Tuesday 22 October 2013

Keep Your Relationship Strong After the Baby

Maintaining a good sex life is difficult when faced with the pressures  of caring for an infant. Picture: Thinkstock Source: ThinkStock

Keep Your Relationship Strong After the Baby

THE birth of a first child can test even the strongest of relationships.


Yes, there's that sheer euphoria that you've created this new human life to which you channel your unconditional love. But is there enough love to go around?


Researchers at the Murdoch Childrens Research Institute in Victoria have been interviewing 1500 new mothers about their sexual health and intimacy as part of a longitudinal study. They found many women reported feeling less physically and emotionally satisfied in their relationship after childbirth and women were largely unprepared for the changes.


"Lifestyle changes associated with having a baby, loss of freedom and loss of time together as a couple are challenges for all new parents and can be overwhelming at times," they wrote. "For some women, motherhood and sexuality are experienced as contradictory roles." And most women said they had sex less often, even after 12 months, compared to before they fell pregnant, with intimacy taking a back seat to the love and energy being poured into their newborn.


Associate Professor Stephanie Brown, head of the Mother Infant Stream at the institute and one of the researchers on the Maternal Health Study, says many women also deal with body image issues which have an impact on their relationship. Breastfeeding was seen as unsexy and the physical recovery from childbirth, tiredness, pain and loss of libido all took their toll.


"The focus of everybody's attention tends to go to the baby, but you need healthy mothers and healthy fathers to have healthy children," she says. Robin Barker, author of parenting bible, Baby Love (Pan Macmillan), says the birth of a child is one of the most testing times of a relationship.


"A lot of relationships stumble, even the good ones, after the euphoria wears off, but they tend to bounce back again," she says. "As things settle down and everyone gets a bit more sleep and works out how to share the workload, it can potentially create stronger relationships."


Couples who had rocky relationships to begin with tend to find a child only exacerbates the problems. "Everybody goes through hassles," Barker says. "Most, if you love each other and have a good foundation, will sort it out but it takes time. Try and get some time out as a couple and separately."


Anne Hollonds, psychologist and Relationships Australia chief executive, puts it bluntly: "The birth of a first child can be catastrophic to a relationship.

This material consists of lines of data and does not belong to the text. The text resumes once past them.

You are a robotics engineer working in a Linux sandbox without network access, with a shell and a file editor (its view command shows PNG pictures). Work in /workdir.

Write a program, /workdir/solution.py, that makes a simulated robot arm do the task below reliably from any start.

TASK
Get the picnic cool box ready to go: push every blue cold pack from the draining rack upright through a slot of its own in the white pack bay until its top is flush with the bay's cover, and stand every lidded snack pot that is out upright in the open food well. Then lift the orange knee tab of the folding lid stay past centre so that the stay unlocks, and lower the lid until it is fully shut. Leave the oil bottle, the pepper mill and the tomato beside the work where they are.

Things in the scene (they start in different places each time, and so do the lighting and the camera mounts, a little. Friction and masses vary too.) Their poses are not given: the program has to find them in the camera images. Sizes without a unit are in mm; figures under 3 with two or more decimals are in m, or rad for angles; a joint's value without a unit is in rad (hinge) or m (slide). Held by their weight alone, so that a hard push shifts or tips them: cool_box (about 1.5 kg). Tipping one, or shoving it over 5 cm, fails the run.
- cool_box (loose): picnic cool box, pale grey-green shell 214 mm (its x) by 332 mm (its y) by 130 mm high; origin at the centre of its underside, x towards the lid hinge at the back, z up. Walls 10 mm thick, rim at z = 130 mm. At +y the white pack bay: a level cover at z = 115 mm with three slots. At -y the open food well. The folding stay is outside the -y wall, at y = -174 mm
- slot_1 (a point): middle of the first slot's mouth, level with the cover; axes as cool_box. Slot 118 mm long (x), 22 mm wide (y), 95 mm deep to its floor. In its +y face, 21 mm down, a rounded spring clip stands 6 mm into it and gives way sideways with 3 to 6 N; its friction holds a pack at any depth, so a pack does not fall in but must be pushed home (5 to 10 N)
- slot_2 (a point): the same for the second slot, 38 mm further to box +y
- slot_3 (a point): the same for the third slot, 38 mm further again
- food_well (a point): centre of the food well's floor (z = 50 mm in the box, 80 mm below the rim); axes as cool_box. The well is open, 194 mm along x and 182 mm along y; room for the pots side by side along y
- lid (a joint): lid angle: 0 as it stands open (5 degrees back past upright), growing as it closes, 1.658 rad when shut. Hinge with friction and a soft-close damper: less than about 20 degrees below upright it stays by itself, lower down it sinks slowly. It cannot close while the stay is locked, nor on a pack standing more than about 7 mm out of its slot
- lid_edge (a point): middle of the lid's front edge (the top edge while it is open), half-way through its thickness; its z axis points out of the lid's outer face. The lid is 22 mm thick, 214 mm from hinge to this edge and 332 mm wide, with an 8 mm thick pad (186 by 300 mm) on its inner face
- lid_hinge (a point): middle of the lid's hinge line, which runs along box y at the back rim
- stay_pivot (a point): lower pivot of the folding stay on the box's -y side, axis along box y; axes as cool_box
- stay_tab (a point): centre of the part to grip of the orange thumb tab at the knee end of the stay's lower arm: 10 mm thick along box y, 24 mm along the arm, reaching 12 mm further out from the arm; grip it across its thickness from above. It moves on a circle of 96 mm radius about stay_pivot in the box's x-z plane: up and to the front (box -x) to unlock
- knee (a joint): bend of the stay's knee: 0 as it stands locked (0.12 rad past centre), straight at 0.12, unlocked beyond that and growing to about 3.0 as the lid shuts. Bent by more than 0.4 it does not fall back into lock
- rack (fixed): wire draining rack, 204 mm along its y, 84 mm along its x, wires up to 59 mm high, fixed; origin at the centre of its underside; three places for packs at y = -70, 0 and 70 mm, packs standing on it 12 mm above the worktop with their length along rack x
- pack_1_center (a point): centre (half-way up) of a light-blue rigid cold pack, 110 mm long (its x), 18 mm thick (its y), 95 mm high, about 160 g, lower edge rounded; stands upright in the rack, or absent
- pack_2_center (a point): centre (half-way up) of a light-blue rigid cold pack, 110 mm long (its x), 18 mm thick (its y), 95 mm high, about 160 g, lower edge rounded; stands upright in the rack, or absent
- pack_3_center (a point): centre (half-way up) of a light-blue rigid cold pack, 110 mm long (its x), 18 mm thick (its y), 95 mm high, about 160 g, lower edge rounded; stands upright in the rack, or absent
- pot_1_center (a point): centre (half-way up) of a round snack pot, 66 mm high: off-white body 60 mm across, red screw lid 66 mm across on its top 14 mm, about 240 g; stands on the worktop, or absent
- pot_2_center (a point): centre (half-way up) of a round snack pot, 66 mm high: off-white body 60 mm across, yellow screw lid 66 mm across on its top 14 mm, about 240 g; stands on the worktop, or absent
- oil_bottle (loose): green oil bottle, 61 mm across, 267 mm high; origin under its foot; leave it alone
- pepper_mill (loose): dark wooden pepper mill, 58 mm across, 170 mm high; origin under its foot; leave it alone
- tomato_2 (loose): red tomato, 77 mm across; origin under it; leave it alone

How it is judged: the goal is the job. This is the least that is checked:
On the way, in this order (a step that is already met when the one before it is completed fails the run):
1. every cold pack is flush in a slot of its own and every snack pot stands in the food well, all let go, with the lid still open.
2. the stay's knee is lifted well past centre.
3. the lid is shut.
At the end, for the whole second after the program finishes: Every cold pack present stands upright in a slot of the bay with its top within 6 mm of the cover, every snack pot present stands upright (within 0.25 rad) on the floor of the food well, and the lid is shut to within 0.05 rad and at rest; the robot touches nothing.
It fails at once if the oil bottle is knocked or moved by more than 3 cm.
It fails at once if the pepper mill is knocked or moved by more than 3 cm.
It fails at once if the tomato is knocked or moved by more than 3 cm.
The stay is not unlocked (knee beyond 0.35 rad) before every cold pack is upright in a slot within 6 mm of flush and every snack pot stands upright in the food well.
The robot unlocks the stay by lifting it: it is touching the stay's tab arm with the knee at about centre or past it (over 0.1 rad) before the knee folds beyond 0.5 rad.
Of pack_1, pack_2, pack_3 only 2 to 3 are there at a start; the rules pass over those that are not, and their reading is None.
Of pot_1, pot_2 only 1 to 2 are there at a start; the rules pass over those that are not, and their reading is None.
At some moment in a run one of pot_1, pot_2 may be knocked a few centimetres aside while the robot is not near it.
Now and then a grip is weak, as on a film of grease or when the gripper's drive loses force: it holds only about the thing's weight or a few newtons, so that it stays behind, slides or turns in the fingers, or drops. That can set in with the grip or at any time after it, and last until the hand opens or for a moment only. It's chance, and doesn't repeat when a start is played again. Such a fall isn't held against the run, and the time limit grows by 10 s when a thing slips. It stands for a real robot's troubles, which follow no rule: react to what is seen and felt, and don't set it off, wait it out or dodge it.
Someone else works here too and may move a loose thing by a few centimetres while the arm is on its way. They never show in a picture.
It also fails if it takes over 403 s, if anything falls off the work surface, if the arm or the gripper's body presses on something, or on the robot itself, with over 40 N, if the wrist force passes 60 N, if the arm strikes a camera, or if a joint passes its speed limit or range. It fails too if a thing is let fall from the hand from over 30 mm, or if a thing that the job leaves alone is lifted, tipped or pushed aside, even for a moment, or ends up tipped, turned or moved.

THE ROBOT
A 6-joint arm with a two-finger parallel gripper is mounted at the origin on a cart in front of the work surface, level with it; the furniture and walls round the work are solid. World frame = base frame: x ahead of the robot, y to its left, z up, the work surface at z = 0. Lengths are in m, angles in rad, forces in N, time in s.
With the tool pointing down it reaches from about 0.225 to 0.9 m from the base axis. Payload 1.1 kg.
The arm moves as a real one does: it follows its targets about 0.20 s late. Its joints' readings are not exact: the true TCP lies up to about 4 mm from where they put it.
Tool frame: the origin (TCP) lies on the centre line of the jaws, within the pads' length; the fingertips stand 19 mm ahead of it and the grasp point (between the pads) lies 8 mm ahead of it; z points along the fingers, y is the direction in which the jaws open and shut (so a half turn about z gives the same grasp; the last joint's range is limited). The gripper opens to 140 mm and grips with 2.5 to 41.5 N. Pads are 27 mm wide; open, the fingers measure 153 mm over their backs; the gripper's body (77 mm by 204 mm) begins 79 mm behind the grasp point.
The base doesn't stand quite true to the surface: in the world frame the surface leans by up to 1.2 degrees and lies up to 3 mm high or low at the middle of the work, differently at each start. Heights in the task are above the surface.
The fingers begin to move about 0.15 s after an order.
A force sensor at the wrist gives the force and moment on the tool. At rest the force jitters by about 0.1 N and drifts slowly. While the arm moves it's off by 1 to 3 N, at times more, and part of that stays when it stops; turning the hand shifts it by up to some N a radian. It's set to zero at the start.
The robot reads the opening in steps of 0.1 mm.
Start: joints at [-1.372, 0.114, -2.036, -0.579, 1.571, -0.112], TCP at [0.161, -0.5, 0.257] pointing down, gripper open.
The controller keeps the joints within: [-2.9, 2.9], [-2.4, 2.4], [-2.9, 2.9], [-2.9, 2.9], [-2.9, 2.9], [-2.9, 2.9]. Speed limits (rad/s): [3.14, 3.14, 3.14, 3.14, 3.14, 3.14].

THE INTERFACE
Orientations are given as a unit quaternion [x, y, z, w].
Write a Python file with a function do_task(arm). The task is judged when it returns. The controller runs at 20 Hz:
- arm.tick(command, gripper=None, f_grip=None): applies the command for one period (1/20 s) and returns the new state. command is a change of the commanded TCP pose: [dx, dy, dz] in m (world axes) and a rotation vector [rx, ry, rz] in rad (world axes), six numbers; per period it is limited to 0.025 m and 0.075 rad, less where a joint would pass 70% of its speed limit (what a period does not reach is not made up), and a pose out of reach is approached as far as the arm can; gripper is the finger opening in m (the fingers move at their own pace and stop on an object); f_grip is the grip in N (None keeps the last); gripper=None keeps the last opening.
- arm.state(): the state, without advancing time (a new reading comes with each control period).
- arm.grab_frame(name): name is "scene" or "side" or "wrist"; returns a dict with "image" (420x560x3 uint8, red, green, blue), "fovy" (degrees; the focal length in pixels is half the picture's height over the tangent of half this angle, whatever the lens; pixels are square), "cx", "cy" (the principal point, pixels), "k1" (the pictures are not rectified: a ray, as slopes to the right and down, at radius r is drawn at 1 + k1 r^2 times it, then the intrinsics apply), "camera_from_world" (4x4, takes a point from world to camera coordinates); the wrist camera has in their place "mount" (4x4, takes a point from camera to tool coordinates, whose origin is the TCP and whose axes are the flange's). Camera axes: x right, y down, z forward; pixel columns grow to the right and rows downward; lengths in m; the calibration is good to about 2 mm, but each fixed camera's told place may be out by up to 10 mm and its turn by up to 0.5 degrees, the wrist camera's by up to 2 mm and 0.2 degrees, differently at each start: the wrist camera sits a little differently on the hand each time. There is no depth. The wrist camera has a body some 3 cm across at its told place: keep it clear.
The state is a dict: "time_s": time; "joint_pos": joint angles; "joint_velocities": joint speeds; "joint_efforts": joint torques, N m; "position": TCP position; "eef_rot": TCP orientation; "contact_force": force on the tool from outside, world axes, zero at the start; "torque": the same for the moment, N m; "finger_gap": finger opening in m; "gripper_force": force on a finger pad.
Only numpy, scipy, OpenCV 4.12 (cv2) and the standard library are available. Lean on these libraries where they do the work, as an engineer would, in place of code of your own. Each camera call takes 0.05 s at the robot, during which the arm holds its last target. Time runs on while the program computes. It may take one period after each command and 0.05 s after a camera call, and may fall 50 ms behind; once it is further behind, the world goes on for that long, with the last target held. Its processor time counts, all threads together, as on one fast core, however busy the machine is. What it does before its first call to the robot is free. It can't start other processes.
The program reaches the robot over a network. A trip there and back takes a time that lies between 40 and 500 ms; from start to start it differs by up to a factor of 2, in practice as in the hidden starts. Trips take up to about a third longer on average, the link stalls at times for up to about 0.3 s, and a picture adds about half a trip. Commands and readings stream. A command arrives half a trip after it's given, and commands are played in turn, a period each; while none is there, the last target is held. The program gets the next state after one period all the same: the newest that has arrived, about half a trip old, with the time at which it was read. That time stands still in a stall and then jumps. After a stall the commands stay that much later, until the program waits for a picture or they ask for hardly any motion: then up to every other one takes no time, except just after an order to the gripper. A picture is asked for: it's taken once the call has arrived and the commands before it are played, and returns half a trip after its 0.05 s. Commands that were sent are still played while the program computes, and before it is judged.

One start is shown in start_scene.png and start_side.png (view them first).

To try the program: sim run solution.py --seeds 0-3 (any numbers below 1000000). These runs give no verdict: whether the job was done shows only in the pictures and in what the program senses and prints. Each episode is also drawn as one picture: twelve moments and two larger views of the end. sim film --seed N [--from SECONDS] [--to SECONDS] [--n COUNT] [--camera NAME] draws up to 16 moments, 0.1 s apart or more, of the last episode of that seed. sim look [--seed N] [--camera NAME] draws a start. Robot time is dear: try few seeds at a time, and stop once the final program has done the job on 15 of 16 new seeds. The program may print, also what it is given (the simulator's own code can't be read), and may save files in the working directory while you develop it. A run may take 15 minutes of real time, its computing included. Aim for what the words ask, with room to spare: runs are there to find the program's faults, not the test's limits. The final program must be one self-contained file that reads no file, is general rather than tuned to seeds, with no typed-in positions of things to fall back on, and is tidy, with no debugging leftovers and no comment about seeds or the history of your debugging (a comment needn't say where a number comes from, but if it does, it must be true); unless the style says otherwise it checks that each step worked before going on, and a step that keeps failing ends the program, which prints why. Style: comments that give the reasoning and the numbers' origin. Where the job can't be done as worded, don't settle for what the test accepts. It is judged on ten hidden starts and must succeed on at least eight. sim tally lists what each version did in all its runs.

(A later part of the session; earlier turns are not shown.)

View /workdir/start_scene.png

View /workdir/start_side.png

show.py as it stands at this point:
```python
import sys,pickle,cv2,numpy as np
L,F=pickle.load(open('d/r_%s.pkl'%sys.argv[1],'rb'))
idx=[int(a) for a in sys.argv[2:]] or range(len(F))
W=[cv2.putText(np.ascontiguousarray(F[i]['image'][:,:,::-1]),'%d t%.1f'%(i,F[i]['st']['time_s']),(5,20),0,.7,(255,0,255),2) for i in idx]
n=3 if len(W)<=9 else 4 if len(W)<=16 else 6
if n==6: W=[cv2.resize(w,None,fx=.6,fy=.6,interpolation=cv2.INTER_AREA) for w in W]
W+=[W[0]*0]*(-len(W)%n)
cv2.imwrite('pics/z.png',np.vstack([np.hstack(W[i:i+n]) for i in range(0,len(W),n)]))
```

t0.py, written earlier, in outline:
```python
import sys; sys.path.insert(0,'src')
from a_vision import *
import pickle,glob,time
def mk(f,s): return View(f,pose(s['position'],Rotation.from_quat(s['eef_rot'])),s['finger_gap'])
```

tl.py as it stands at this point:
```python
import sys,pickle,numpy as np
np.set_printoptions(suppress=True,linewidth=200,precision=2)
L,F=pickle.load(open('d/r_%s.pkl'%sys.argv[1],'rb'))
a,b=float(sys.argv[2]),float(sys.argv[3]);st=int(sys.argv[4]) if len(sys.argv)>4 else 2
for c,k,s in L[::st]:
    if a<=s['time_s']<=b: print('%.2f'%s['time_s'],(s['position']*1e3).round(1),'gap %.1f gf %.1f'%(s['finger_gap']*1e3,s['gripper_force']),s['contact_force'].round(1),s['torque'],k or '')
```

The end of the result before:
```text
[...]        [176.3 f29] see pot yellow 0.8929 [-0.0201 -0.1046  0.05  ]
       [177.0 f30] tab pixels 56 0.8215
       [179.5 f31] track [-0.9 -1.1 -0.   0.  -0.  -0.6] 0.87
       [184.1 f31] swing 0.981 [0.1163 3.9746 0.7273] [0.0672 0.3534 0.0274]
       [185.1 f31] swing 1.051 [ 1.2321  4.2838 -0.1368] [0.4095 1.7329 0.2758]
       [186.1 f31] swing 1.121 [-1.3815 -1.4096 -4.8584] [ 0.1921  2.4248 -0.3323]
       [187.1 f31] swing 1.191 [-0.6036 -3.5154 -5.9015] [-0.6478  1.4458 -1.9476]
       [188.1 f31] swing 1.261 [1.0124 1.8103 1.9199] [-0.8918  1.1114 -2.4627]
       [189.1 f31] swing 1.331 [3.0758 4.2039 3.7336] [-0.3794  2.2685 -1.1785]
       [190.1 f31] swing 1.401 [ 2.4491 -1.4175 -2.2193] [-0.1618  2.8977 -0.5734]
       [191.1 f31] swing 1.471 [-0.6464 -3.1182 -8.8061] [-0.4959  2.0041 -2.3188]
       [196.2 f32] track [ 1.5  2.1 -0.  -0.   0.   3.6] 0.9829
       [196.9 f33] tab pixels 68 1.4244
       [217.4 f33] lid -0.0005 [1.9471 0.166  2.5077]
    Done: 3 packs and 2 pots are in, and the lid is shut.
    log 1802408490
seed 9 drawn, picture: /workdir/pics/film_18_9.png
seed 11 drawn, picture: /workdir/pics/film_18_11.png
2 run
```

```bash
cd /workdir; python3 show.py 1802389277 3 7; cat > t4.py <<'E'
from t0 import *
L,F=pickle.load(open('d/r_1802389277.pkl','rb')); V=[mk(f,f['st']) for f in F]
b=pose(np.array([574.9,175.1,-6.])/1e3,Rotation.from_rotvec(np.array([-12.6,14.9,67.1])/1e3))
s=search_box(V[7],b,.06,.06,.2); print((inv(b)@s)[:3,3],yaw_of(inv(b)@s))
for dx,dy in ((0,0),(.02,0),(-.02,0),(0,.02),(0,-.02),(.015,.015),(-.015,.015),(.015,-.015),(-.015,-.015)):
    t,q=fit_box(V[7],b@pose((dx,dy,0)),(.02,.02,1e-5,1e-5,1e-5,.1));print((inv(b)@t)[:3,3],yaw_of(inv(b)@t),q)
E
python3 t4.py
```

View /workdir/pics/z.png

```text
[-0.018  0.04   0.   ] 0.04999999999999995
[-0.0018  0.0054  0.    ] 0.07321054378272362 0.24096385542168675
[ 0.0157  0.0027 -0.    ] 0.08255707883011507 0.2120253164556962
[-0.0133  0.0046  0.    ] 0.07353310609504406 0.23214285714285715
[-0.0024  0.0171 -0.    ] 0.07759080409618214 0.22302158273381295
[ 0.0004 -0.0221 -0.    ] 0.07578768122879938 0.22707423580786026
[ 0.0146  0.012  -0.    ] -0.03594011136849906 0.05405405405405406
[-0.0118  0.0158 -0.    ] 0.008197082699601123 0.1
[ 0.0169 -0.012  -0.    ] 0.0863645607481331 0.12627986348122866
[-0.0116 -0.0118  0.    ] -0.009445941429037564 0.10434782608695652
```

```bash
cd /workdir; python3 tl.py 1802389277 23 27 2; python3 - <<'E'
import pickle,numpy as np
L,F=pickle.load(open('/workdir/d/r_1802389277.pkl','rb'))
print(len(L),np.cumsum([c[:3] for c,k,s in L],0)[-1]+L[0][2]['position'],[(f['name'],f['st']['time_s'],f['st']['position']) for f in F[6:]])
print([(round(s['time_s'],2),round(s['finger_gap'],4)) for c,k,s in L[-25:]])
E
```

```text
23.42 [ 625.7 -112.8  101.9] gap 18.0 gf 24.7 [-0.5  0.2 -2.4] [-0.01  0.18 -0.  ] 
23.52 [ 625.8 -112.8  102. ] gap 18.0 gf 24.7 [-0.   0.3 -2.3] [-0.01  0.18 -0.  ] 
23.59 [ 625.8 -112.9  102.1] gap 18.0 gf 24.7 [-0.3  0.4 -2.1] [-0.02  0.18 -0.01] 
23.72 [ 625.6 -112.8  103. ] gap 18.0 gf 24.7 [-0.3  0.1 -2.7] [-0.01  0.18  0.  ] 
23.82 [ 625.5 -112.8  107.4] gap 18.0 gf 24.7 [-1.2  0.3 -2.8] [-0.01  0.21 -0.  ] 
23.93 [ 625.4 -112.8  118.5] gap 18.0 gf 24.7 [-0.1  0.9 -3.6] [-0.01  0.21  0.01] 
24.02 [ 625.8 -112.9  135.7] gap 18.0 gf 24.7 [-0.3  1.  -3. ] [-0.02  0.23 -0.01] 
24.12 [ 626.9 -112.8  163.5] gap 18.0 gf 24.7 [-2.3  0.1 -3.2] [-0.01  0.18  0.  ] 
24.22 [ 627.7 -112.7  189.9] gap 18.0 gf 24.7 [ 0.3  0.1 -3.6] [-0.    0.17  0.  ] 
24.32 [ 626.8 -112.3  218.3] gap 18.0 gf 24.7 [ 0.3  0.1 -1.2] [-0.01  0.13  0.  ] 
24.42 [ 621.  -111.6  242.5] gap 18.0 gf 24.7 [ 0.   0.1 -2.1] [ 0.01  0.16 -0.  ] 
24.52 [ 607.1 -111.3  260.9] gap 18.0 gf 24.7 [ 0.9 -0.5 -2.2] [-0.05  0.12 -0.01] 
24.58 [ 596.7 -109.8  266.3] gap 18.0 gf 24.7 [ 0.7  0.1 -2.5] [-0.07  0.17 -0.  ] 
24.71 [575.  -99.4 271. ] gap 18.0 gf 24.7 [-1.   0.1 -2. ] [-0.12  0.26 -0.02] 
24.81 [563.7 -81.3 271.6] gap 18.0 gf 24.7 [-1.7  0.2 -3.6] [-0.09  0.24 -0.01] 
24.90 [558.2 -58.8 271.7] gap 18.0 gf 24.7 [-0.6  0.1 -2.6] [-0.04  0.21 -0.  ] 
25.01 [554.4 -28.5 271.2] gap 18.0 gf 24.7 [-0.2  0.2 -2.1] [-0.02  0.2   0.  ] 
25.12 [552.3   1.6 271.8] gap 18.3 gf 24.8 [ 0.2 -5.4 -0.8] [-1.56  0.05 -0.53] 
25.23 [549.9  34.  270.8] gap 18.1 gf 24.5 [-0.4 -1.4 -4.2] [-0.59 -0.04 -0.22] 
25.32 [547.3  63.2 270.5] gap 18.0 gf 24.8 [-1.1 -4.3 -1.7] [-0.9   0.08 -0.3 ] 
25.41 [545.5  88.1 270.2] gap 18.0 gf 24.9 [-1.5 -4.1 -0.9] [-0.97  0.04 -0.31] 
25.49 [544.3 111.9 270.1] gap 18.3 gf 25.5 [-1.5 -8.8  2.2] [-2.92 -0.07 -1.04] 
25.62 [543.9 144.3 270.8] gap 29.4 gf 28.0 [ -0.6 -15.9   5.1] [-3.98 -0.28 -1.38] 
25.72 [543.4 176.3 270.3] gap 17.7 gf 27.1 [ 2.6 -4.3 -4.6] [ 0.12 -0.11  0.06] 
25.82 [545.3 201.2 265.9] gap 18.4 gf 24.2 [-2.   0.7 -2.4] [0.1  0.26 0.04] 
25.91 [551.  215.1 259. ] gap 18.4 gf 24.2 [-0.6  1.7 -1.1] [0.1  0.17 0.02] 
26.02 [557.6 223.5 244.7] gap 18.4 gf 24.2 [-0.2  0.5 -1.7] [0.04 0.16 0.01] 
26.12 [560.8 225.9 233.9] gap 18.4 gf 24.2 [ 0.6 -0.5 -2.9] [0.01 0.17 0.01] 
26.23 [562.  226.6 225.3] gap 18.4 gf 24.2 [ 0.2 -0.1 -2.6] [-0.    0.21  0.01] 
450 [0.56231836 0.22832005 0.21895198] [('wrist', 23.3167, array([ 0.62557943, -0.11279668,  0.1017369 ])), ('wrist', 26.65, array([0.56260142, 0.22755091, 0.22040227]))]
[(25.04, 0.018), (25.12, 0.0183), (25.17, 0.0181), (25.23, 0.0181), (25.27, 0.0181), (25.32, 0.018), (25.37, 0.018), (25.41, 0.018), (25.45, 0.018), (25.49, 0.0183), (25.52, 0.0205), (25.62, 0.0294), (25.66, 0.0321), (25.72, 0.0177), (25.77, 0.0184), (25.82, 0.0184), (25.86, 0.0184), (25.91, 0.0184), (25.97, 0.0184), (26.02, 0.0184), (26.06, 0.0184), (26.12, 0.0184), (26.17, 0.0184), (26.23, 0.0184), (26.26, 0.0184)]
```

"It sounds dramatic, but it can be. Essentially, there is not enough emotional support to go around because both parents are completely overwhelmed. It's a real test of a partnership."


Relationships Australia runs a seminar called Expect the Unexpected, a health check-up of the relationship before the baby arrives, where couples look at their strengths and weaknesses, build on the strengths and address the weaknesses. Brisbane-based obstetrician and gynaecologist Dr Gino Pecoraro says there is life after a baby


"Things will change. The big thing is they are time poor, their sleep patterns are altered in the first few months and that's a great way to wreck your libido," says Pecoraro. "It's a challenge, but also one of the greatest things to strengthen a relationship. I tell patients their lives will never be the same again, but that this isn't a bad thing."


Some issues that cause tension, says Barker, include lack of sleep, sharing the workload, money and mortgage repayments when a couple switches to a single income, interfering grandparents and sex or the lack thereof.


"Sex is a big issue," says Barker. "It appears from many surveys that men get quite sex deprived. Women tend to not feel like it for a long time and men tend to suffer in silence. Some people go months, even years without; others start again quite early." Obstetricians generally discuss the resumption of a sex life with women at their six-week post-natal check-up. For some it's way too early, for others it's too late.


The Maternal Health Study found 40 per cent of women had attempted to have sex six weeks after birth, and after 12 weeks, that figure had doubled to 81 per cent. Three months after giving birth, tiredness was the most common issue women saw as affecting their sex life, at 88 per cent, followed by lack of time (72 per cent) and pain or tenderness (47 per cent).


Professor Brown says it's important couples agree on priorities, "whether it's about sex, sleep or caring for the child and working out where sex is in that priority list". "Women could feel guilty because they're depriving their partner of sexual intimacy but when they discuss it with their partner, the partner didn't feel that way at all. It's important to talk about it as a couple."


Sex therapist and author Dr Rosie King says there's nothing like a new baby to disrupt a relationship. "You have to recognise there is a normal lull in sexual activity after a baby is born. Try to keep the relationship going in terms of affection. Be affectionate and loving and keep the goodwill going even if sex is on the backburner."